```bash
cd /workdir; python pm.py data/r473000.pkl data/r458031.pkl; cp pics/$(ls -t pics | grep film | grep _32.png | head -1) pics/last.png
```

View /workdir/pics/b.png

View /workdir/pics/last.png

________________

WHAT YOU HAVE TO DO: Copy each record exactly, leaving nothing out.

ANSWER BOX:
```bash
cd /workdir; python pm.py data/r473000.pkl data/r458031.pkl; cp pics/$(ls -t pics | grep film | grep _32.png | head -1) pics/last.png
```

View /workdir/pics/b.png

View /workdir/pics/last.png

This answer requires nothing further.